In April 2024, David Harbour, Michael Peña, Jason Flemyng, Arianna Rivas, Noemi Gonzalez, Emmett J. Scanlan, Eve Mauro, Maximilian Osinski, Kristina Poli, Andrej Kaminsky and Isla Gie joined the cast in undisclosed roles.

Principal photography began in April 2024 in London. Filming also took place at Winnersh Film Studios in Berkshire, where it wrapped on May 31.

==Release==
In April 2024, the film was set to be released in the United States on January 17, 2025. In December 2024, the title was changed from Levon's Trade to A Working Man, with a new release date of March 28, 2025. The theatrical release also included engagements in 4DX, Dolby Cinema and D-Box.

==Reception==

===Box office===
A Working Man grossed $37 million in the United States and Canada, and $52 million in other territories for a worldwide total of $89 million.

In the United States and Canada, A Working Man was released alongside The Woman in the Yard, The Penguin Lessons and Death of a Unicorn, and was projected to gross $10–12 million from 3,262 theaters in its opening weekend. The film made $6 million on its first day, including an estimated $1.1 million from Thursday night previews. It went on to slightly overperform and debut to $15.5 million, topping the box office. In its second weekend, the film made $7.3 million (a drop of 53%), finishing second behind newcomer A Minecraft Movie.

===Critical response===
 Metacritic, which uses a weighted average, assigned the film a score of 52 out of 100, based on 31 critics, indicating "mixed or average" reviews. Audiences polled by CinemaScore gave the film an average grade of "B" on an A+ to F scale.

In a 2 out of 5 star review for The Guardian, Jesse Hassenger wrote: "At its best, a movie like A Working Man functions as an update to the hard-boiled detective story, with a resilient bruiser conducting his own off-books missing-person investigation. [...]. But Stallone and Ayer don't have the patience for too much skullduggery; skullsmashery is more their thing, and as an action movie, A Working Man doesn't reach the giddy highs of Statham's best."

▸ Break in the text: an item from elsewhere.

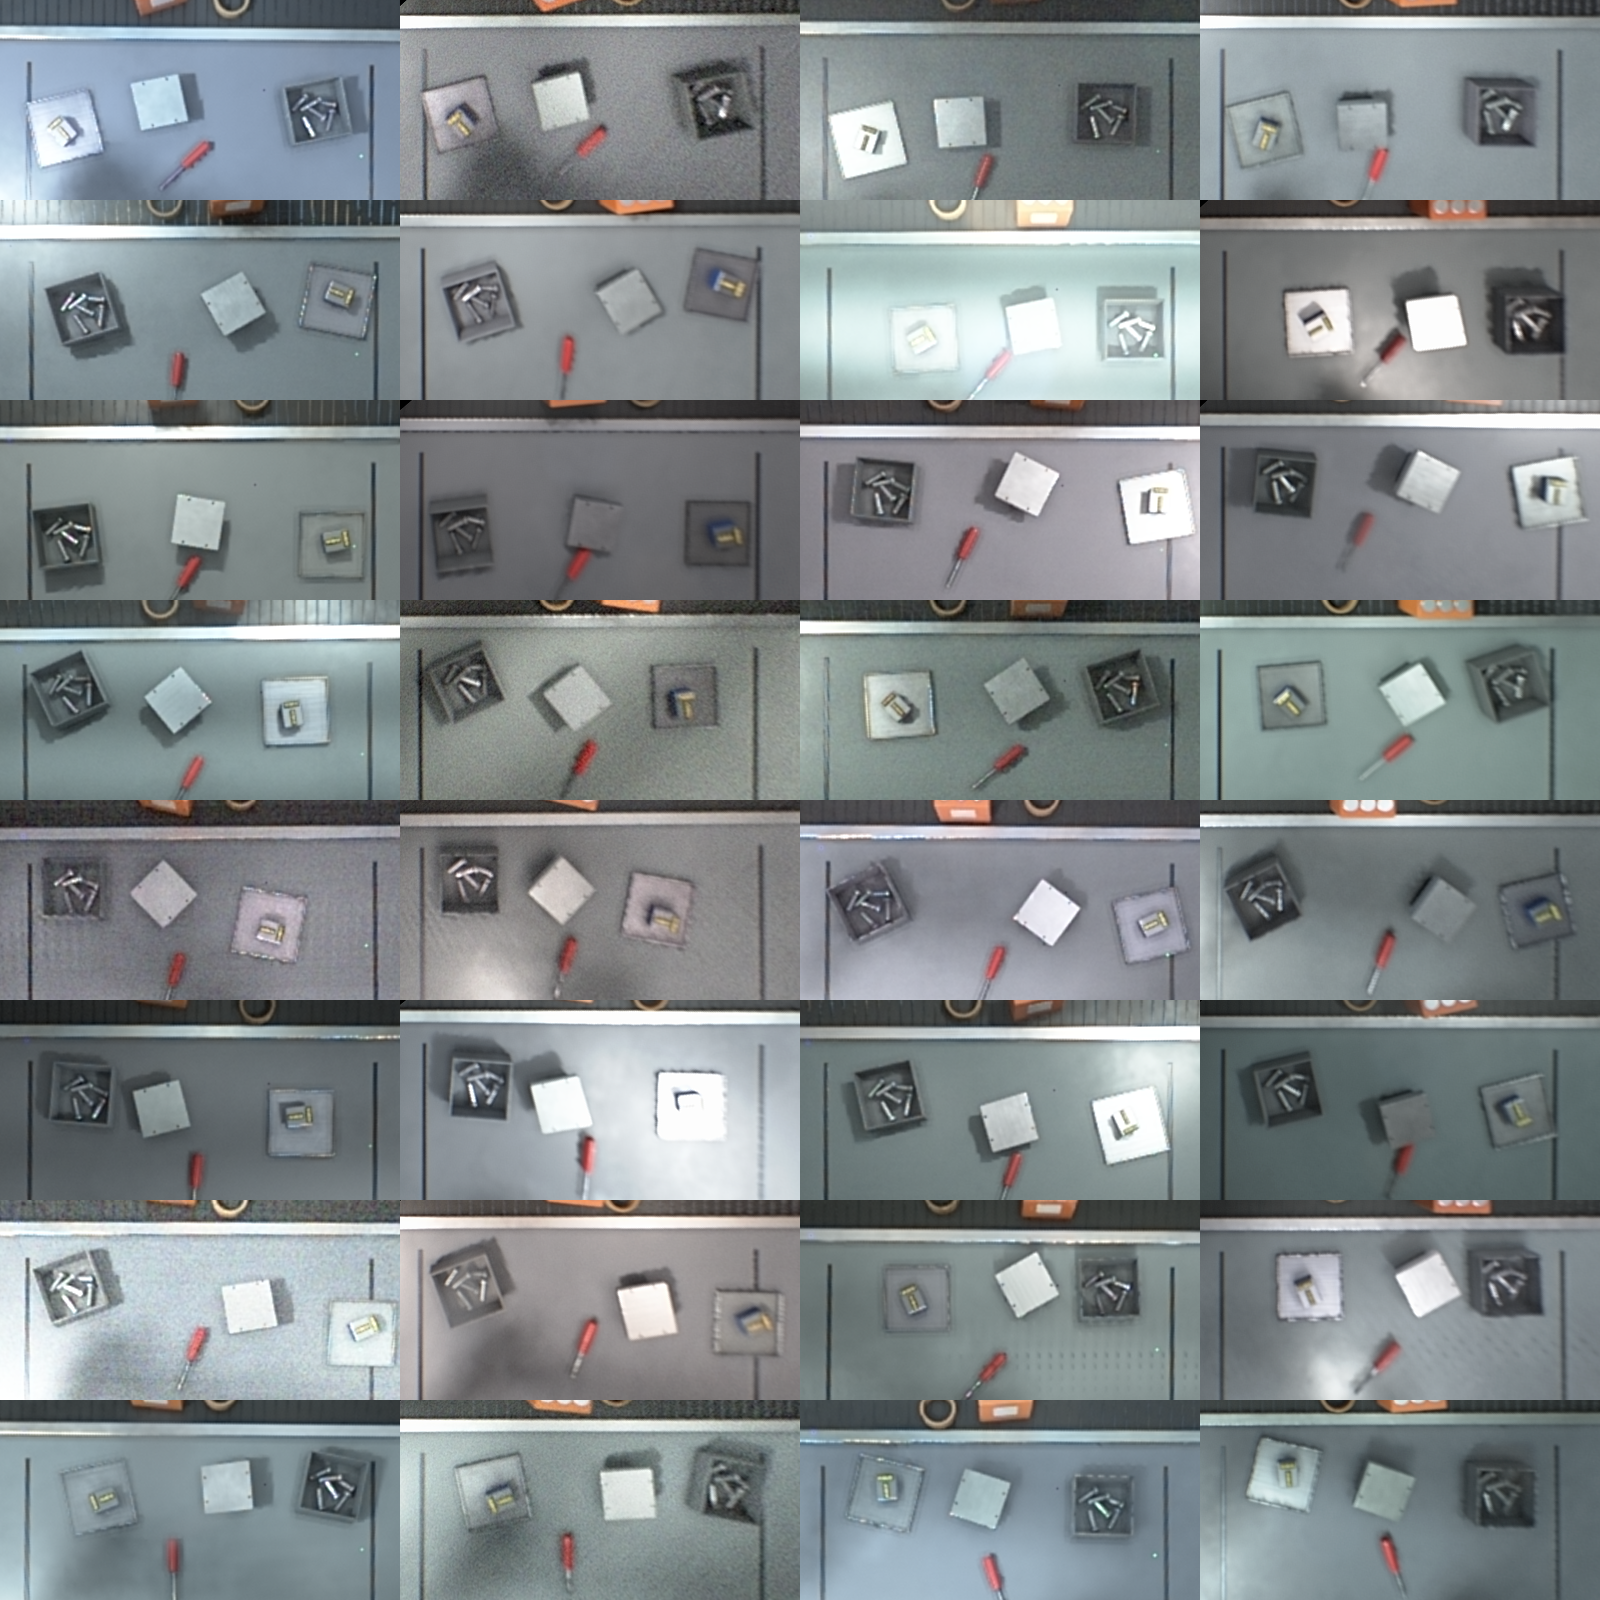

In a review for The Hollywood Reporter, Frank Scheck praised the acting, particularly Harbour's, but stated: "The film feels overlong at nearly two hours, with repetitiveness settling in early. But it does have its enjoyable eccentric touches, several of which smack of Stallone, who often infuses his portrayals with subtle humor."

David Ehrlich from IndieWire called the film underwhelming, although praised its colourful supporting cast, including Kaminsky, Max Croes and Chidi Ajufo, as well as Rivas. He also considered Statham's performance intriguing and against type, stating: "There's a softness to and around Statham's performance that we rarely get to see."